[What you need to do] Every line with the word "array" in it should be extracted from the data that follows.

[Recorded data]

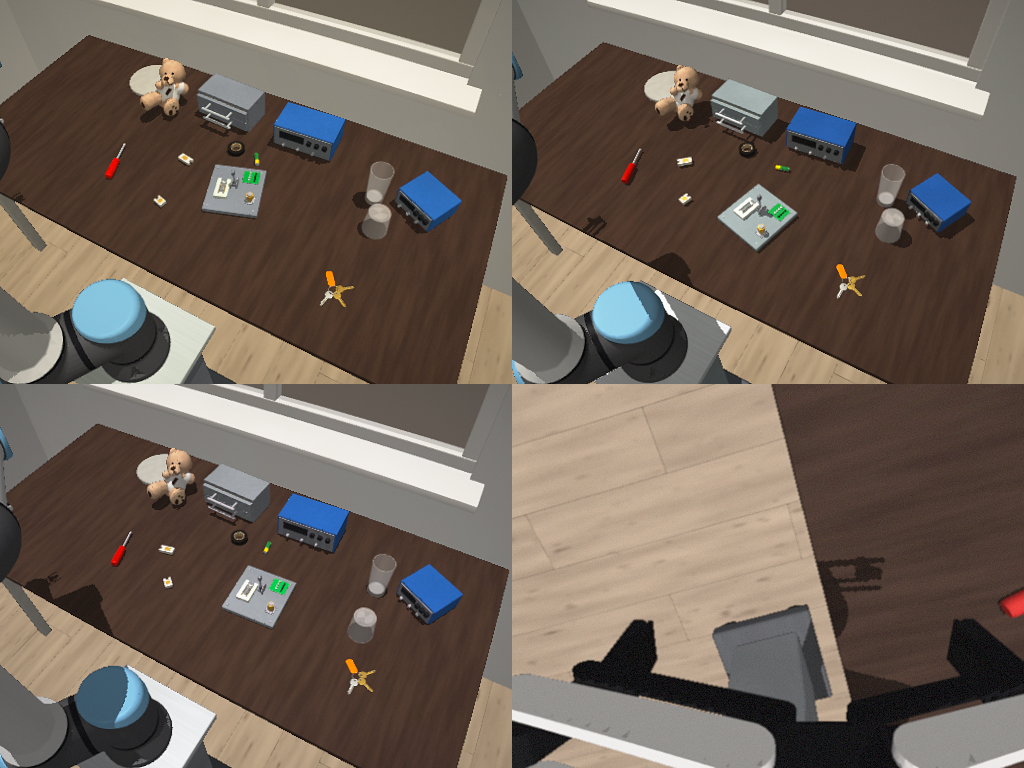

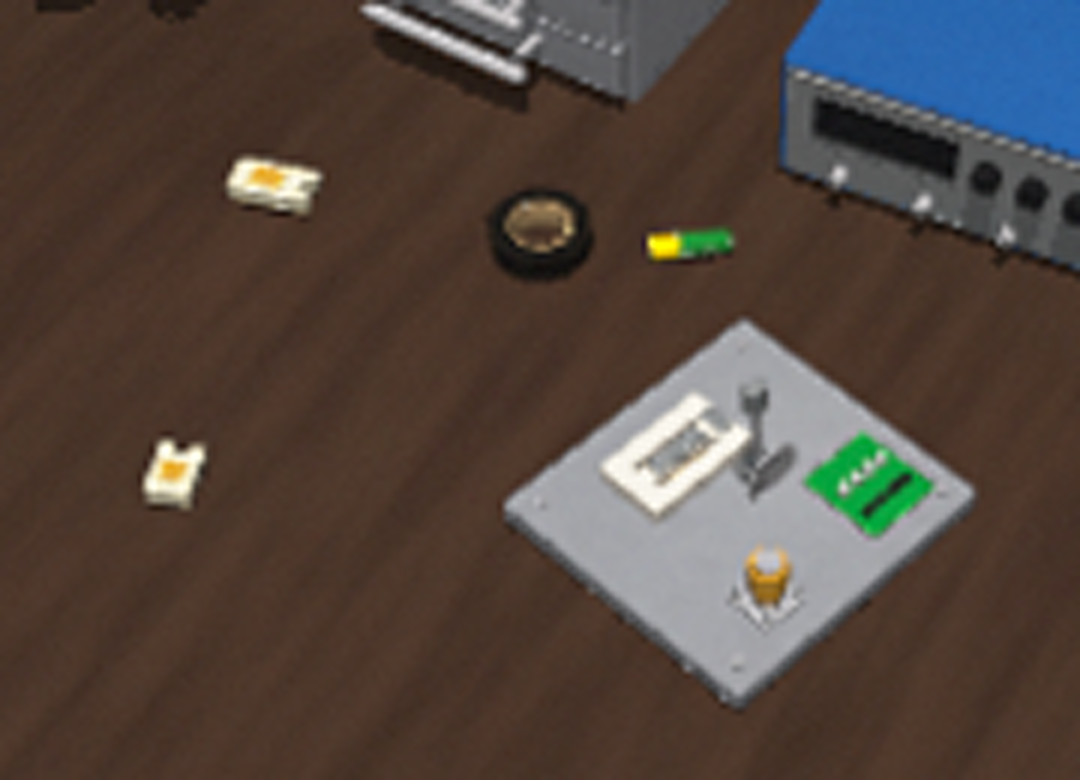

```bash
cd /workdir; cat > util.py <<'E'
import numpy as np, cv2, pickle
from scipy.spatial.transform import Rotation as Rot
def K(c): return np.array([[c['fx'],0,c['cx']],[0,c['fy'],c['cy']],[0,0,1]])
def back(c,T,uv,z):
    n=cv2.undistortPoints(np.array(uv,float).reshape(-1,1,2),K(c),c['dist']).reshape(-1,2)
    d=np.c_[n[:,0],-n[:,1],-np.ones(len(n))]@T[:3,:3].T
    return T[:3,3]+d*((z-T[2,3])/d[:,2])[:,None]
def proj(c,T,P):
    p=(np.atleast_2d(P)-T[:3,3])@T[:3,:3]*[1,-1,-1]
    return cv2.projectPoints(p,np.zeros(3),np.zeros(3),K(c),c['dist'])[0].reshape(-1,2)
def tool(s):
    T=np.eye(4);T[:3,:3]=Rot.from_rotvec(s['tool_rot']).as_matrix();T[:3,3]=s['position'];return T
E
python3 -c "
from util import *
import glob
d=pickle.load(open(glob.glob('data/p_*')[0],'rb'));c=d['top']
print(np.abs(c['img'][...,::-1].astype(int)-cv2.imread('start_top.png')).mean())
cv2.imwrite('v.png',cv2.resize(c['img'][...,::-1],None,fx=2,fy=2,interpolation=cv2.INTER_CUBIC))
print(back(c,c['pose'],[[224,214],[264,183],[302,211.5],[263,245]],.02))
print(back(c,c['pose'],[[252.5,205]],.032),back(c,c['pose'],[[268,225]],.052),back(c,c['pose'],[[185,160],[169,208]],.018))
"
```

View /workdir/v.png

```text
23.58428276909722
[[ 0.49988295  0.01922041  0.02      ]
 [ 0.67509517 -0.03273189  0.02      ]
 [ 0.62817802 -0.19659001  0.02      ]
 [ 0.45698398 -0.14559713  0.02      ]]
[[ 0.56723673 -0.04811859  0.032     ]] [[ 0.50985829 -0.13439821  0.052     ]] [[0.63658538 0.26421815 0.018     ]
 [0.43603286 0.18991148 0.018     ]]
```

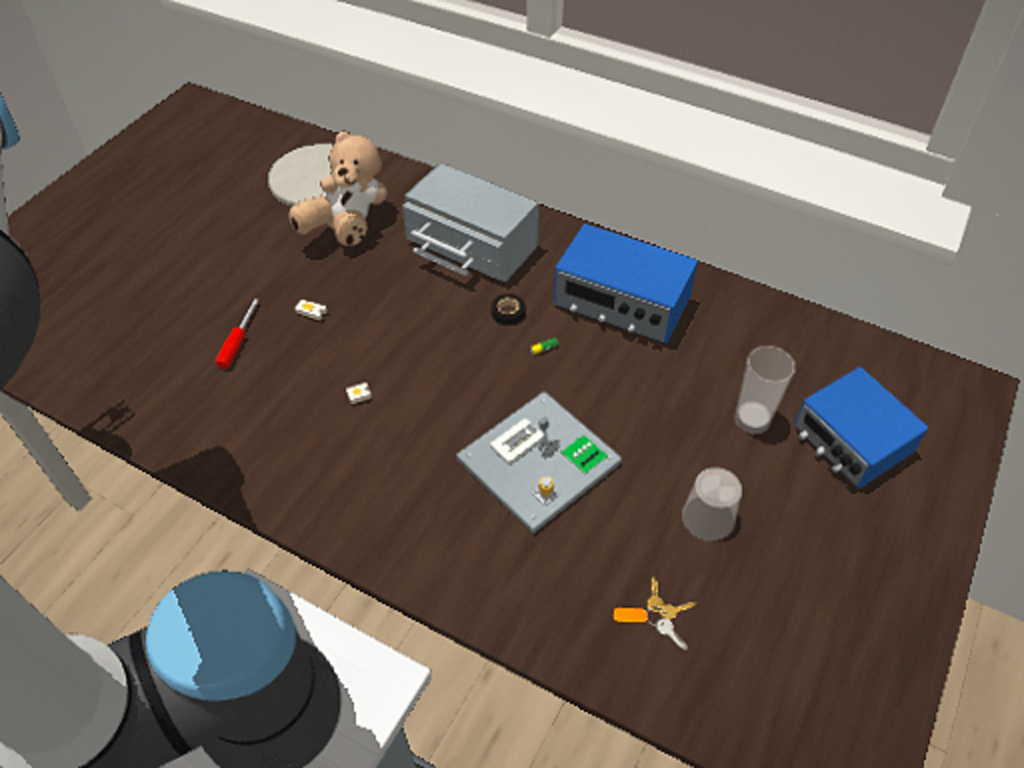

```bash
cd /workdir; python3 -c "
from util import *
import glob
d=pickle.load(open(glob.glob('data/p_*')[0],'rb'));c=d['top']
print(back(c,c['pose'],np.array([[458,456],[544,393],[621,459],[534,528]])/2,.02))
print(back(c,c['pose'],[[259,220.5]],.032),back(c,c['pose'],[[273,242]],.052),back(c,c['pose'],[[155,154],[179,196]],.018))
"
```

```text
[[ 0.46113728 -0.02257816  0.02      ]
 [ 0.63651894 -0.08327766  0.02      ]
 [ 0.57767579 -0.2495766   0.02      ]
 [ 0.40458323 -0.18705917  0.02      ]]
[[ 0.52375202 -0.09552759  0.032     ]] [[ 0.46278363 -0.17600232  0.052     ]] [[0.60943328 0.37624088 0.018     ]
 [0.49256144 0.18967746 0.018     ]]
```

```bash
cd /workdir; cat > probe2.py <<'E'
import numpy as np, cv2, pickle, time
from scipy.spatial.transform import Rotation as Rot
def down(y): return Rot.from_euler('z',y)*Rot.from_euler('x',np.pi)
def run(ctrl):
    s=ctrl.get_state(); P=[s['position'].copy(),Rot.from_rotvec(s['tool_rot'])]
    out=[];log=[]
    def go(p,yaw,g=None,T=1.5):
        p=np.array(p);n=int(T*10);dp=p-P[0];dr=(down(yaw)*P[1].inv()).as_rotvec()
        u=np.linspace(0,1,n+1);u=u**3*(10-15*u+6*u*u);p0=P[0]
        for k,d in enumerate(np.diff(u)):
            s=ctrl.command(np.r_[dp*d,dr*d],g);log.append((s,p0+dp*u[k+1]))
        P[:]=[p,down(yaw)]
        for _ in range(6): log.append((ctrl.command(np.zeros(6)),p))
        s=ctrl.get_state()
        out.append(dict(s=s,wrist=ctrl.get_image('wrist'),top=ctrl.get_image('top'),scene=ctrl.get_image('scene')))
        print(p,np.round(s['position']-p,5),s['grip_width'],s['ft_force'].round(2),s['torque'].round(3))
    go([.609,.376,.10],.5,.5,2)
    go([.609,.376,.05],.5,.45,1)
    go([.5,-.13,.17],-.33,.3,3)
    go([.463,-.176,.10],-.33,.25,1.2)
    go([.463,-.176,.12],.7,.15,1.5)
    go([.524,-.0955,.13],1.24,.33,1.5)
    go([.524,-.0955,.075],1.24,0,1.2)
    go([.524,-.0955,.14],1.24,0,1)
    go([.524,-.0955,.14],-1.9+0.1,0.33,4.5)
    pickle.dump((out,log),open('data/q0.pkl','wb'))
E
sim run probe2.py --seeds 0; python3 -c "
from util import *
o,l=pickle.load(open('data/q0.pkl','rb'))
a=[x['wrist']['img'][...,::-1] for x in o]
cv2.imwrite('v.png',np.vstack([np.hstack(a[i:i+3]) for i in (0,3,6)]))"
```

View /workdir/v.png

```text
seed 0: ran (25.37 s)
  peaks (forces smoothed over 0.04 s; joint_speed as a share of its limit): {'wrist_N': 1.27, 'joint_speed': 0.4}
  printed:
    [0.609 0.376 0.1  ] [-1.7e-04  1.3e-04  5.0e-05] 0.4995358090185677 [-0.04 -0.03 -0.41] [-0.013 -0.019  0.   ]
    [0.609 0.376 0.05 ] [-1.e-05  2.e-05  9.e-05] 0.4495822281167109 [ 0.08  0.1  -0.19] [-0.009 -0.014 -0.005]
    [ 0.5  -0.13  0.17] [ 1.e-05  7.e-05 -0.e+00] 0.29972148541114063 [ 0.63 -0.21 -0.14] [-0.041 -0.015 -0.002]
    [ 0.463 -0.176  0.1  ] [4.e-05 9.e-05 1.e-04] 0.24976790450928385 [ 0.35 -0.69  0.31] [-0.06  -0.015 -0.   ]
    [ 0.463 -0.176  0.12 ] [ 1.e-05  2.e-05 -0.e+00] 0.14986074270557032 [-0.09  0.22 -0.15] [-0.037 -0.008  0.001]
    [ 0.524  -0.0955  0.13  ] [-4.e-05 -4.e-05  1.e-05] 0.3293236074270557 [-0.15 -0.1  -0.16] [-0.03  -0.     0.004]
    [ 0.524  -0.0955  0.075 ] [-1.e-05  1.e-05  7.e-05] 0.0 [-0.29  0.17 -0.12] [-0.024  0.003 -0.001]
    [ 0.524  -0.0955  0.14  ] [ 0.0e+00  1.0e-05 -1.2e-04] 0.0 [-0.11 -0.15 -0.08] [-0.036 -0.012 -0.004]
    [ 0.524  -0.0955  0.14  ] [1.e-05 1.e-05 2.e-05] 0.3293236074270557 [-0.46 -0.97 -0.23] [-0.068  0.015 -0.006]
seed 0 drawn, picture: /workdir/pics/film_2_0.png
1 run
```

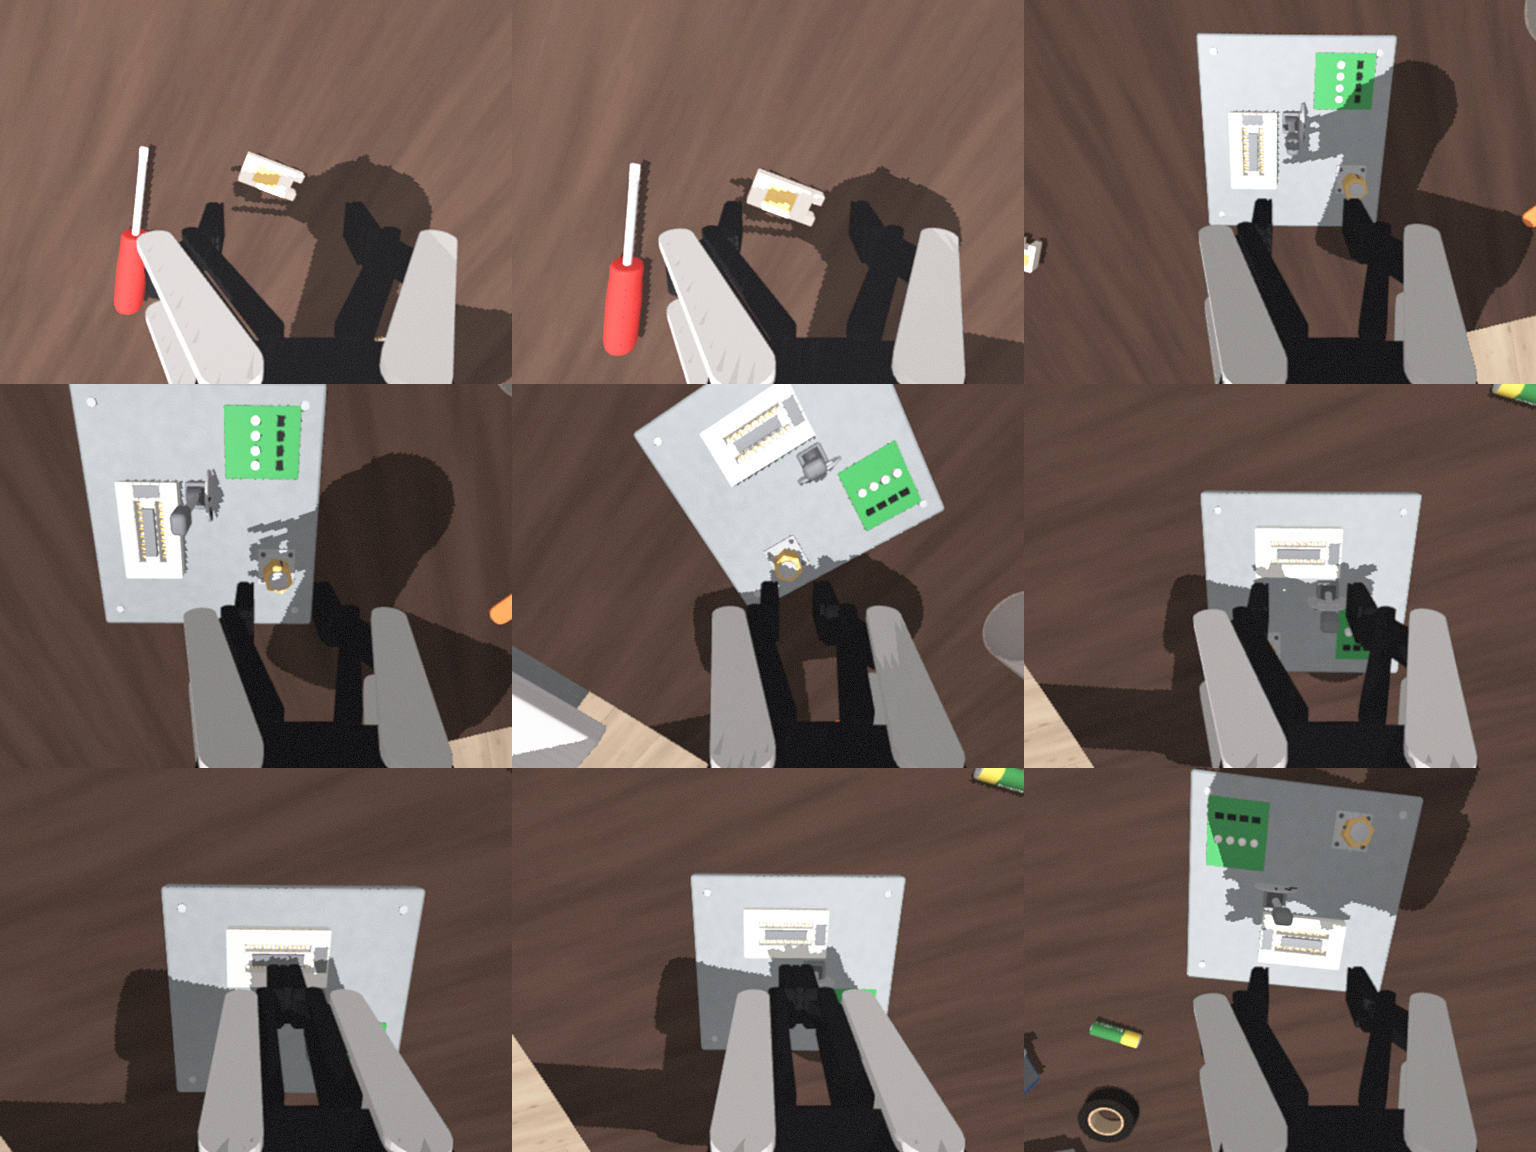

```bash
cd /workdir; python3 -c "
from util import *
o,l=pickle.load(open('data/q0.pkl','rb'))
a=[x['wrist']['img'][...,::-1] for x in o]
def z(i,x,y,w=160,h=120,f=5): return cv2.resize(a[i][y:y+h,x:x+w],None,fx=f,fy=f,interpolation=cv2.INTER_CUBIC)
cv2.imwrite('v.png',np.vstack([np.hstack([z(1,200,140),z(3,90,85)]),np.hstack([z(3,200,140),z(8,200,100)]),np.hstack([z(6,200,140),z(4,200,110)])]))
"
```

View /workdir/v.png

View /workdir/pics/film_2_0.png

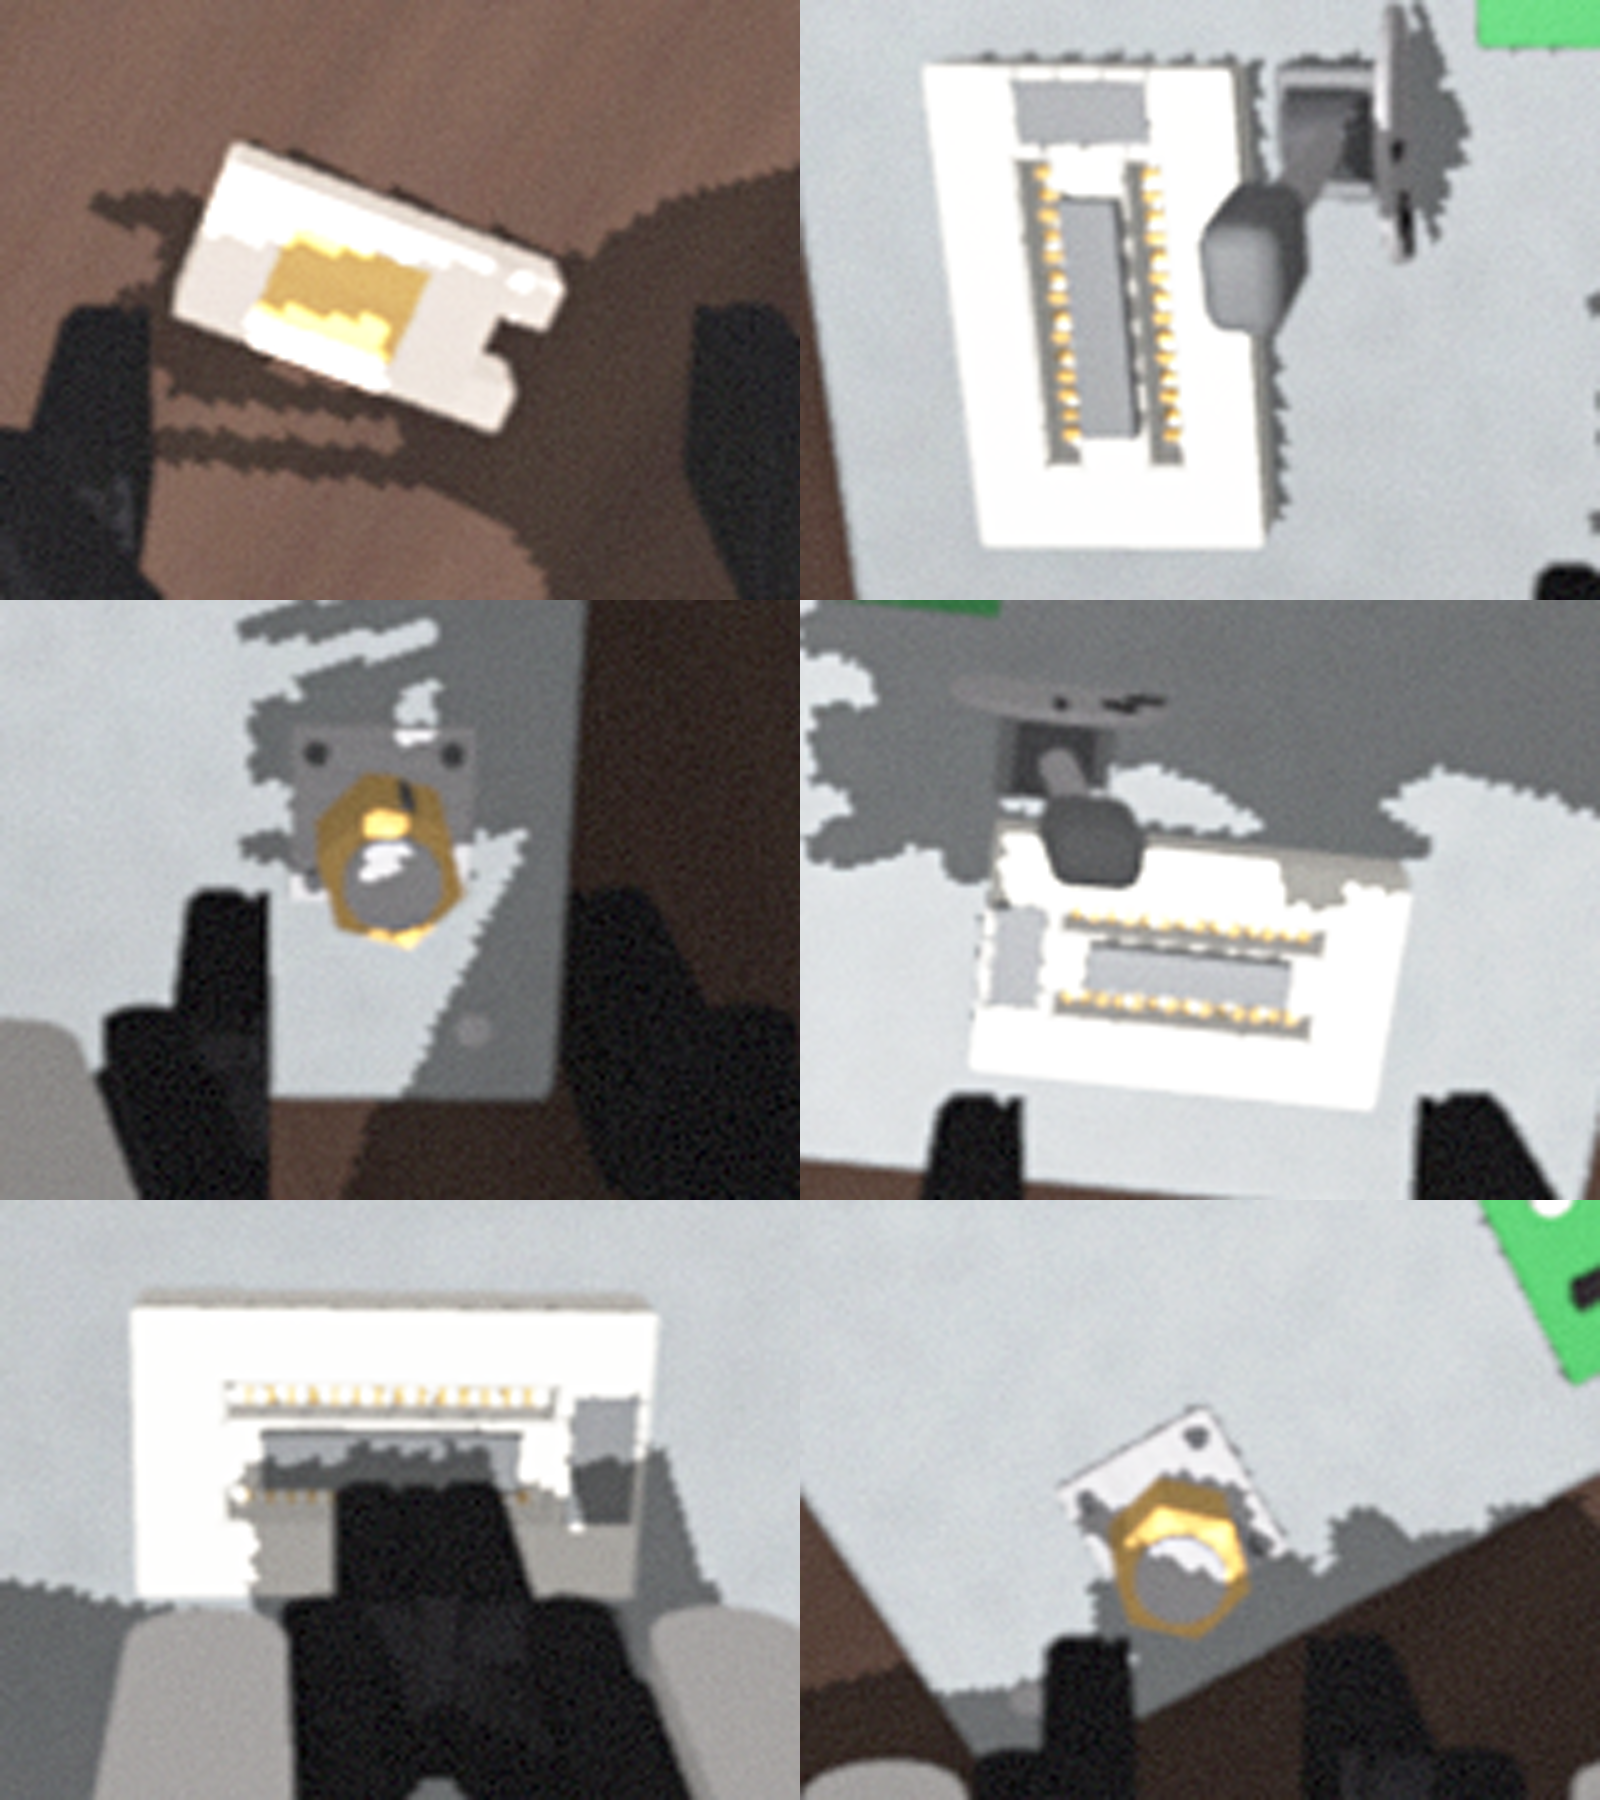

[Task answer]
def K(c): return np.array([[c['fx'],0,c['cx']],[0,c['fy'],c['cy']],[0,0,1]])
    n=cv2.undistortPoints(np.array(uv,float).reshape(-1,1,2),K(c),c['dist']).reshape(-1,2)
print(back(c,c['pose'],np.array([[458,456],[544,393],[621,459],[534,528]])/2,.02))
        p=np.array(p);n=int(T*10);dp=p-P[0];dr=(down(yaw)*P[1].inv()).as_rotvec()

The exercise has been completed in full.